Wenn die Zombie- oder eine andere Apokalypse über uns hereinbricht, dann habe ich zusätzliches Brennmaterial und jederzeit einen Fidibus zur Hand. Die Dünndruckausgaben kommen bei Toilettenpapierknappheit sehr gelegen. Und ein Buch über dem Herzen getragen, hat schon manche tödliche Kugel gestoppt.

Nachteilig allerdings sind allzu schwere, unhandliche Schwarten. Da schmerzen Hand und Arm. Und ich kann die Schriftgröße nicht ändern. Die Penguinausgabe von Anne Brontes „The Tenant of Wildfell Hall“ zum Beispiel ist nicht nur winzig gedruckt, der Zeilenabstand ist so eng, dass ich nach einer Seie kapituliert habe. Muss ich mir in meinem Alter nicht mehr zumuten.

Bücher nehmen Platz weg. Das ist nicht nur ein Nachteil, immerhin sind Bücherregale die schönsten Tapeten. Wenn ich allerdings an meinen Tod denke, dann muss sich irgendein armer  Kerl dereinst mit dem Ausräumen und Verteilen rumplagen. Einen Vorgeschmack bekommt man zu Lebzeiten bei Umzügen.

Welche vor- und Nachteile haben eBooks?

Eher ein Vorteil des Lesegerätes denn des elektronischen Buches: Es ist so hübsch leicht. Fontanes „Wanderungen durch die Mark Brandenburg“ in einem Band hat mir schon fast das Brustbein durchbrochen, aber Pepys sämtliche Tagebücher auf dem Kindle lagen federleicht im Händchen.
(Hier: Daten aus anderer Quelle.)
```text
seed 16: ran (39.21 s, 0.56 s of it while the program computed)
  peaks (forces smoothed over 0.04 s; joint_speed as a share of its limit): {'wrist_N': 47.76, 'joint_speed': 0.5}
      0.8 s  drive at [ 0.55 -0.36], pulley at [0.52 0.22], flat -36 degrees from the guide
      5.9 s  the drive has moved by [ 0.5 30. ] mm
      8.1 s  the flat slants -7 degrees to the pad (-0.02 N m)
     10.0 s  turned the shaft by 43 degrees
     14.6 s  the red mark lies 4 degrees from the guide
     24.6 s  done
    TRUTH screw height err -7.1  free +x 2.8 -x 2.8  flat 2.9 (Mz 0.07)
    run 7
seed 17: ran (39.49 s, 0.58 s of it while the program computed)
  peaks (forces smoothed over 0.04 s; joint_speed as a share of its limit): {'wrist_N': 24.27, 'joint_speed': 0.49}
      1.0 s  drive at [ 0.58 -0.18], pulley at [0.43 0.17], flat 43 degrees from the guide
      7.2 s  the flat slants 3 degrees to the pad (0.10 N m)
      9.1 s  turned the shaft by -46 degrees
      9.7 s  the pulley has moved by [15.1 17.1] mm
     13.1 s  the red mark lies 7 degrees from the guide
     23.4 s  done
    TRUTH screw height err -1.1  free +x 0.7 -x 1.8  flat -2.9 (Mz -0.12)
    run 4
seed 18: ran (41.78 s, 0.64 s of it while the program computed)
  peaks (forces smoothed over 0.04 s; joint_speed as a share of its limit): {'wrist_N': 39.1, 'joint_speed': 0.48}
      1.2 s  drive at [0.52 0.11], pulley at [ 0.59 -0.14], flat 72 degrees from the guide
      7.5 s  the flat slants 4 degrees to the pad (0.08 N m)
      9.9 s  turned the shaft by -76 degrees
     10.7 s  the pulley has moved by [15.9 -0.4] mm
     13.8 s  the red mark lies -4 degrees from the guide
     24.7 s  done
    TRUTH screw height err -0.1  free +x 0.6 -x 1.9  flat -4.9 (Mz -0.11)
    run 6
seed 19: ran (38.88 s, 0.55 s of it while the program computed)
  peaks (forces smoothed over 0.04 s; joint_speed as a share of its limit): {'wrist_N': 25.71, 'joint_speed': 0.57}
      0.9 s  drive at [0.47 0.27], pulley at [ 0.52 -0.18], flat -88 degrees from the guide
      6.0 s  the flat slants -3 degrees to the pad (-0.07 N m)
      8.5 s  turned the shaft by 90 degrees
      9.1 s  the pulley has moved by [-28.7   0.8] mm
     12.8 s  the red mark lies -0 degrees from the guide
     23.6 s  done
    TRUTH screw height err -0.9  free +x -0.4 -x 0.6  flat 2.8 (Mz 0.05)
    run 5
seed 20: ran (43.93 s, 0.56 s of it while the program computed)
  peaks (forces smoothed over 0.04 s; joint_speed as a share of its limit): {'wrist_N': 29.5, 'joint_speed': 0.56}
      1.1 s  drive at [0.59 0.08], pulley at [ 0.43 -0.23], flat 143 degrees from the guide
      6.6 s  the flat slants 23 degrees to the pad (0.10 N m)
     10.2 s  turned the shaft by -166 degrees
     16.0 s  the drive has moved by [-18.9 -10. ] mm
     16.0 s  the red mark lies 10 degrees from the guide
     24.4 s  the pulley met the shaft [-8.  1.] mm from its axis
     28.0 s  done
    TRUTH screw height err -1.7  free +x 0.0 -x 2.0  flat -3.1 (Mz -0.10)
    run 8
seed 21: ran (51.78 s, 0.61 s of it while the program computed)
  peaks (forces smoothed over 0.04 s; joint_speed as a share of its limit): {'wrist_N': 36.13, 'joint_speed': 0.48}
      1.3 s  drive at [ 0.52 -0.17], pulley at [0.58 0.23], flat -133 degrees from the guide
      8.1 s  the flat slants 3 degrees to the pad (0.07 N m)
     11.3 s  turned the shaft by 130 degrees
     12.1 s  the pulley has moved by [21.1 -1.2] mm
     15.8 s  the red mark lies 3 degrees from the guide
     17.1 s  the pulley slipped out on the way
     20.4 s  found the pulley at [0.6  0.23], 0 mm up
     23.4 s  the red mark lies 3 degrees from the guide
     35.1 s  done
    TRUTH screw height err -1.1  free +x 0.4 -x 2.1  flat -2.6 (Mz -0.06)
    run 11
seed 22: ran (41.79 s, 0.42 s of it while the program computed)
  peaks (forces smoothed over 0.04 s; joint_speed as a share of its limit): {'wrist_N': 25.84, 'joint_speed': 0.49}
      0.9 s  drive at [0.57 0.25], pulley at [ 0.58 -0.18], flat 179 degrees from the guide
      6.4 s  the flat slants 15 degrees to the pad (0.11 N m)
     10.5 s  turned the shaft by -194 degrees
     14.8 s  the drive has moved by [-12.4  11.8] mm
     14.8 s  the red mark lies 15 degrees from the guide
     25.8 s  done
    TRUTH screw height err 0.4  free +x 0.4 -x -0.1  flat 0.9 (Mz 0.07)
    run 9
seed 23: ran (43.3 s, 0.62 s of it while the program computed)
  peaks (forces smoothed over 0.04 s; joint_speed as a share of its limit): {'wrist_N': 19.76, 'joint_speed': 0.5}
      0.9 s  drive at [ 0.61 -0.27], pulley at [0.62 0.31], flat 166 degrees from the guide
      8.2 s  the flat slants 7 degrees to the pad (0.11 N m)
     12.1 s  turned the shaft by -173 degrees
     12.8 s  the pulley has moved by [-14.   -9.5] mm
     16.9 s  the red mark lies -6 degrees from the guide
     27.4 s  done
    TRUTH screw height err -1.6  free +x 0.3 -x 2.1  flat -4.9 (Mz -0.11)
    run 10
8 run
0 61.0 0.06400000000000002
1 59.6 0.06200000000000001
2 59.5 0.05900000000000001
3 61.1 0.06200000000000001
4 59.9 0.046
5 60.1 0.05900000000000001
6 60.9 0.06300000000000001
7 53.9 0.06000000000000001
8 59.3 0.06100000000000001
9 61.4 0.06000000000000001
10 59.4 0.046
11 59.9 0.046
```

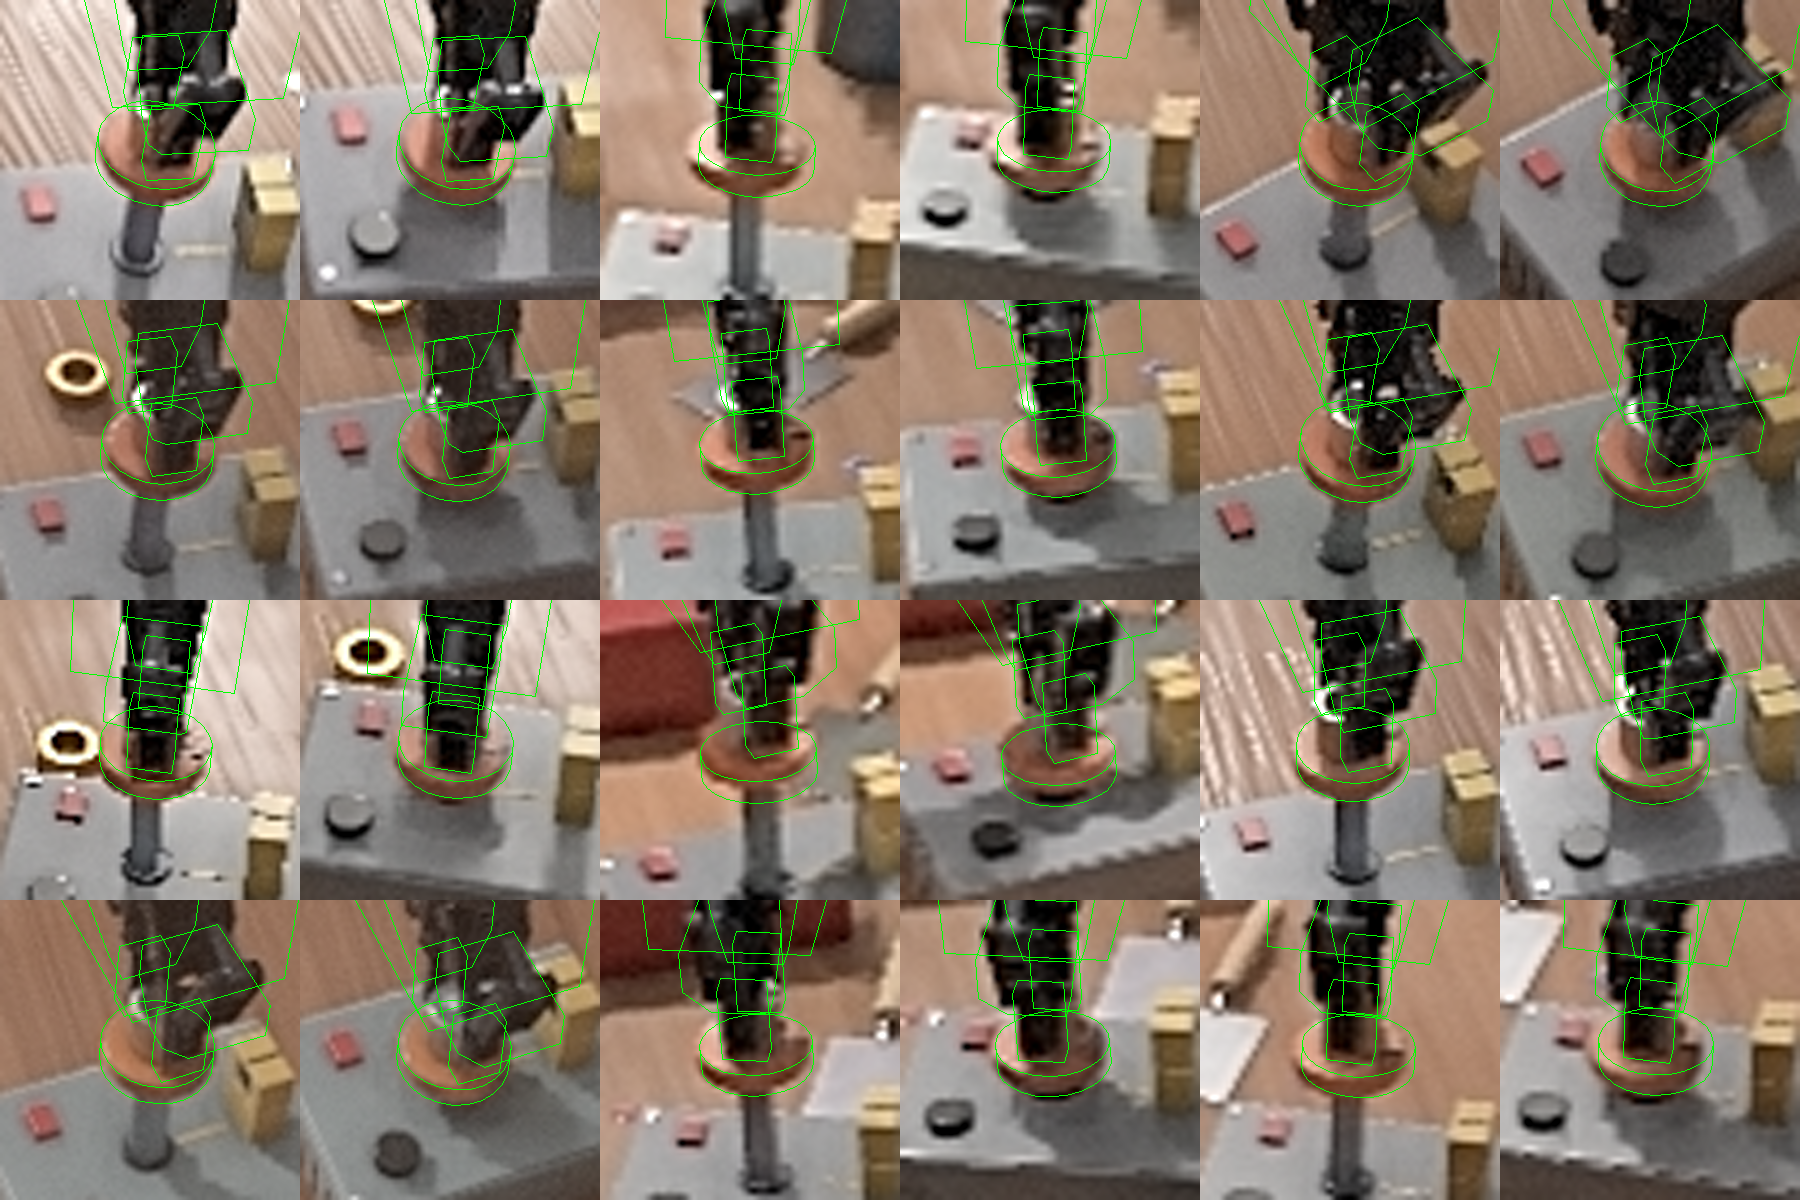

Ich kann die Schriftgröße verändern.

Ich lese gerne auch ältere Schriften, etwa aus dem Barock. Vieles wird nicht mehr aufgelegt und ist nur noch antiquarisch erhältlich. Da macht mein Geldbeutel sehr schnell nicht mit. Aber als elektronische Version bekomme ich viele alte Bücher sogar gratis. Das war der ausschlaggebende Grund für mich, ein elektronisches Lesegerät zu kaufen.

Zu den Nachteilen siehe die Vorteile in der vorherigen Frage.

Machst du deine Buch-Kaufentscheidung davon abhängig, ob das Buch in der von dir bevorzugten Version angeboten wird?

Meine Kaufentscheidung mache ich allein vom Inhalt abhängig. Dem Inhalt des Buches und dem Inhalt meines Geldbeutels. Wichtig ist auch, ob ich nur was zum schmökern suche oder mit dem Buch arbeiten und weiterleben will.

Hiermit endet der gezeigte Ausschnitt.